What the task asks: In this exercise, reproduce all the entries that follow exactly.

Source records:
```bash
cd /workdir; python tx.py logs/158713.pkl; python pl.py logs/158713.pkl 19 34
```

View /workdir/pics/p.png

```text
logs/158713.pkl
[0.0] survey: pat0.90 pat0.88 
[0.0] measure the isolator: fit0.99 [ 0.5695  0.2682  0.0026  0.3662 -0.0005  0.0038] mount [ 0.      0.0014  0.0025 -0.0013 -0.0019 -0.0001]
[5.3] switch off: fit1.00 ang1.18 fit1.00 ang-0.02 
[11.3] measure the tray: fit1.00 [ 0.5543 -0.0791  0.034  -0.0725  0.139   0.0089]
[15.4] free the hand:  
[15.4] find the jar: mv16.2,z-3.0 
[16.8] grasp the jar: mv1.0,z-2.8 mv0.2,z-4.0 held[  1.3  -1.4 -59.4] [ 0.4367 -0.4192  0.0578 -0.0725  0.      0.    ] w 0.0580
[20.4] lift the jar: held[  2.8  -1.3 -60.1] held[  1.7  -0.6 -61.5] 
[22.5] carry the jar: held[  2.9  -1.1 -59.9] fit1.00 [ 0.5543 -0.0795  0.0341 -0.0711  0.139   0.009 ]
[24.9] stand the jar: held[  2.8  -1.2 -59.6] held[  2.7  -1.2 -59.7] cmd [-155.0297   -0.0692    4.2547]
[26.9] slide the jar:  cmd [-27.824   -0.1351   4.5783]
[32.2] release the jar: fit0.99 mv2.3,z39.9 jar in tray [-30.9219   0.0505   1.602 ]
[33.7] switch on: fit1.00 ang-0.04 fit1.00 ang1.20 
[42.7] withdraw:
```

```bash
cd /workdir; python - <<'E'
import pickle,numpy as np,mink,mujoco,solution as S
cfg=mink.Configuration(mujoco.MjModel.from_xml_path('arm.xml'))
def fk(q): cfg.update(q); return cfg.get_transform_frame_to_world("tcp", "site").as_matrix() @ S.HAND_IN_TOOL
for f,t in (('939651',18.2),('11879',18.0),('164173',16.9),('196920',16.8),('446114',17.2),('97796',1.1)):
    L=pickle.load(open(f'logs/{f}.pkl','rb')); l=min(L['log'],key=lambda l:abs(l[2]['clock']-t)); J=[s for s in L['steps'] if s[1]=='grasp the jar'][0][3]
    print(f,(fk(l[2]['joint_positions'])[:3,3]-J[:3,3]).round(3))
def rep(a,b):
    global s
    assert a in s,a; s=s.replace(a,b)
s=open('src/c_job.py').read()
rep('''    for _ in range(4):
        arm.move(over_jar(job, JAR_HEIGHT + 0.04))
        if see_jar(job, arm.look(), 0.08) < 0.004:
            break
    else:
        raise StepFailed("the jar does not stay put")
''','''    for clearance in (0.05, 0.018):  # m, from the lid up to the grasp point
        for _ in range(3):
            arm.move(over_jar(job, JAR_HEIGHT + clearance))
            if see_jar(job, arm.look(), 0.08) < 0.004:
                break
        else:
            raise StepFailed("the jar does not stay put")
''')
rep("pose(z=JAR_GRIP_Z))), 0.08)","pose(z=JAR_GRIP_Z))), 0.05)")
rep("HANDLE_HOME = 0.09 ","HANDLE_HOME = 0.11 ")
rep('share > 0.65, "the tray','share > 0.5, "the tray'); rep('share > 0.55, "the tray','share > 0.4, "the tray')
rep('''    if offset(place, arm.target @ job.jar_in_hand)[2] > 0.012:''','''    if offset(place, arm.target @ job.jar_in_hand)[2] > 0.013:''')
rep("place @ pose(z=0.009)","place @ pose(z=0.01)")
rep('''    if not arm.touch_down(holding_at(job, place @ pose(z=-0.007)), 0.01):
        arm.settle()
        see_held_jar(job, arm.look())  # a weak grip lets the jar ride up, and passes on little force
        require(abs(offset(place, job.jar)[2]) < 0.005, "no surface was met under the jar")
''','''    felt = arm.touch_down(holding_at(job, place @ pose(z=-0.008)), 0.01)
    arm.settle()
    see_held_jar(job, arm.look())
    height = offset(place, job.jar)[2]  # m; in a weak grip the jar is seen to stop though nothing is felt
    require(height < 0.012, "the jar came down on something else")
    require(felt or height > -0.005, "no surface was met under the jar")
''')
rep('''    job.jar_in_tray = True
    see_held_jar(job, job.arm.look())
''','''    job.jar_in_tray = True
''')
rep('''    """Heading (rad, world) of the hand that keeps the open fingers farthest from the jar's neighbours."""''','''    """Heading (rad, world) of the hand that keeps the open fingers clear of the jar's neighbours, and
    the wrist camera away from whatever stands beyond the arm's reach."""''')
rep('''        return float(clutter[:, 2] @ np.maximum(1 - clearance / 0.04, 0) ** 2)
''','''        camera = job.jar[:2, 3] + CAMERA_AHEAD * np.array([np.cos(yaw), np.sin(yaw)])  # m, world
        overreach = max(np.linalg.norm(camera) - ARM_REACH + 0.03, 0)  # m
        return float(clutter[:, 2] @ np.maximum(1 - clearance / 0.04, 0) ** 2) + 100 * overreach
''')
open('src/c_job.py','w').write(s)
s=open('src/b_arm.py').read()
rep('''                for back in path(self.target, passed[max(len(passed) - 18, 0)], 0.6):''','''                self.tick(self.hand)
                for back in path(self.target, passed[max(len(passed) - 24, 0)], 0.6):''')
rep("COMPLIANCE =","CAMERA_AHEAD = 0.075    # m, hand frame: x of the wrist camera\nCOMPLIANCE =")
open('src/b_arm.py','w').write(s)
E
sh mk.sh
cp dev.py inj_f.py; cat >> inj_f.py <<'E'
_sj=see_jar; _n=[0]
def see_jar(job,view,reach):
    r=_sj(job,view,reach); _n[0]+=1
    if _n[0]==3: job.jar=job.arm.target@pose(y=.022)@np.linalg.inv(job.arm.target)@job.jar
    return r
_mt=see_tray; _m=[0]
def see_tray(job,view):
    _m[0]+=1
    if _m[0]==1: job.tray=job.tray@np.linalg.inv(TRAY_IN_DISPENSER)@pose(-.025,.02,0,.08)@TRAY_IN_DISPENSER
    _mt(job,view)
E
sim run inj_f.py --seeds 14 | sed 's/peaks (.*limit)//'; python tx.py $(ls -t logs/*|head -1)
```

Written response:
```bash
cd /workdir; python tx.py logs/158713.pkl; python pl.py logs/158713.pkl 19 34
```

View /workdir/pics/p.png

```text
logs/158713.pkl
[0.0] survey: pat0.90 pat0.88 
[0.0] measure the isolator: fit0.99 [ 0.5695  0.2682  0.0026  0.3662 -0.0005  0.0038] mount [ 0.      0.0014  0.0025 -0.0013 -0.0019 -0.0001]
[5.3] switch off: fit1.00 ang1.18 fit1.00 ang-0.02 
[11.3] measure the tray: fit1.00 [ 0.5543 -0.0791  0.034  -0.0725  0.139   0.0089]
[15.4] free the hand:  
[15.4] find the jar: mv16.2,z-3.0 
[16.8] grasp the jar: mv1.0,z-2.8 mv0.2,z-4.0 held[  1.3  -1.4 -59.4] [ 0.4367 -0.4192  0.0578 -0.0725  0.      0.    ] w 0.0580
[20.4] lift the jar: held[  2.8  -1.3 -60.1] held[  1.7  -0.6 -61.5] 
[22.5] carry the jar: held[  2.9  -1.1 -59.9] fit1.00 [ 0.5543 -0.0795  0.0341 -0.0711  0.139   0.009 ]
[24.9] stand the jar: held[  2.8  -1.2 -59.6] held[  2.7  -1.2 -59.7] cmd [-155.0297   -0.0692    4.2547]
[26.9] slide the jar:  cmd [-27.824   -0.1351   4.5783]
[32.2] release the jar: fit0.99 mv2.3,z39.9 jar in tray [-30.9219   0.0505   1.602 ]
[33.7] switch on: fit1.00 ang-0.04 fit1.00 ang1.20 
[42.7] withdraw:
```

```bash
cd /workdir; python - <<'E'
import pickle,numpy as np,mink,mujoco,solution as S
cfg=mink.Configuration(mujoco.MjModel.from_xml_path('arm.xml'))
def fk(q): cfg.update(q); return cfg.get_transform_frame_to_world("tcp", "site").as_matrix() @ S.HAND_IN_TOOL
for f,t in (('939651',18.2),('11879',18.0),('164173',16.9),('196920',16.8),('446114',17.2),('97796',1.1)):
    L=pickle.load(open(f'logs/{f}.pkl','rb')); l=min(L['log'],key=lambda l:abs(l[2]['clock']-t)); J=[s for s in L['steps'] if s[1]=='grasp the jar'][0][3]
    print(f,(fk(l[2]['joint_positions'])[:3,3]-J[:3,3]).round(3))
def rep(a,b):
    global s
    assert a in s,a; s=s.replace(a,b)
s=open('src/c_job.py').read()
rep('''    for _ in range(4):
        arm.move(over_jar(job, JAR_HEIGHT + 0.04))
        if see_jar(job, arm.look(), 0.08) < 0.004:
            break
    else:
        raise StepFailed("the jar does not stay put")
''','''    for clearance in (0.05, 0.018):  # m, from the lid up to the grasp point
        for _ in range(3):
            arm.move(over_jar(job, JAR_HEIGHT + clearance))
            if see_jar(job, arm.look(), 0.08) < 0.004:
                break
        else:
            raise StepFailed("the jar does not stay put")
''')
rep("pose(z=JAR_GRIP_Z))), 0.08)","pose(z=JAR_GRIP_Z))), 0.05)")
rep("HANDLE_HOME = 0.09 ","HANDLE_HOME = 0.11 ")
rep('share > 0.65, "the tray','share > 0.5, "the tray'); rep('share > 0.55, "the tray','share > 0.4, "the tray')
rep('''    if offset(place, arm.target @ job.jar_in_hand)[2] > 0.012:''','''    if offset(place, arm.target @ job.jar_in_hand)[2] > 0.013:''')
rep("place @ pose(z=0.009)","place @ pose(z=0.01)")
rep('''    if not arm.touch_down(holding_at(job, place @ pose(z=-0.007)), 0.01):
        arm.settle()
        see_held_jar(job, arm.look())  # a weak grip lets the jar ride up, and passes on little force
        require(abs(offset(place, job.jar)[2]) < 0.005, "no surface was met under the jar")
''','''    felt = arm.touch_down(holding_at(job, place @ pose(z=-0.008)), 0.01)
    arm.settle()
    see_held_jar(job, arm.look())
    height = offset(place, job.jar)[2]  # m; in a weak grip the jar is seen to stop though nothing is felt
    require(height < 0.012, "the jar came down on something else")
    require(felt or height > -0.005, "no surface was met under the jar")
''')
rep('''    job.jar_in_tray = True
    see_held_jar(job, job.arm.look())
''','''    job.jar_in_tray = True
''')
rep('''    """Heading (rad, world) of the hand that keeps the open fingers farthest from the jar's neighbours."""''','''    """Heading (rad, world) of the hand that keeps the open fingers clear of the jar's neighbours, and
    the wrist camera away from whatever stands beyond the arm's reach."""''')
rep('''        return float(clutter[:, 2] @ np.maximum(1 - clearance / 0.04, 0) ** 2)
''','''        camera = job.jar[:2, 3] + CAMERA_AHEAD * np.array([np.cos(yaw), np.sin(yaw)])  # m, world
        overreach = max(np.linalg.norm(camera) - ARM_REACH + 0.03, 0)  # m
        return float(clutter[:, 2] @ np.maximum(1 - clearance / 0.04, 0) ** 2) + 100 * overreach
''')
open('src/c_job.py','w').write(s)
s=open('src/b_arm.py').read()
rep('''                for back in path(self.target, passed[max(len(passed) - 18, 0)], 0.6):''','''                self.tick(self.hand)
                for back in path(self.target, passed[max(len(passed) - 24, 0)], 0.6):''')
rep("COMPLIANCE =","CAMERA_AHEAD = 0.075    # m, hand frame: x of the wrist camera\nCOMPLIANCE =")
open('src/b_arm.py','w').write(s)
E
sh mk.sh
cp dev.py inj_f.py; cat >> inj_f.py <<'E'
_sj=see_jar; _n=[0]
def see_jar(job,view,reach):
    r=_sj(job,view,reach); _n[0]+=1
    if _n[0]==3: job.jar=job.arm.target@pose(y=.022)@np.linalg.inv(job.arm.target)@job.jar
    return r
_mt=see_tray; _m=[0]
def see_tray(job,view):
    _m[0]+=1
    if _m[0]==1: job.tray=job.tray@np.linalg.inv(TRAY_IN_DISPENSER)@pose(-.025,.02,0,.08)@TRAY_IN_DISPENSER
    _mt(job,view)
E
sim run inj_f.py --seeds 14 | sed 's/peaks (.*limit)//'; python tx.py $(ls -t logs/*|head -1)
```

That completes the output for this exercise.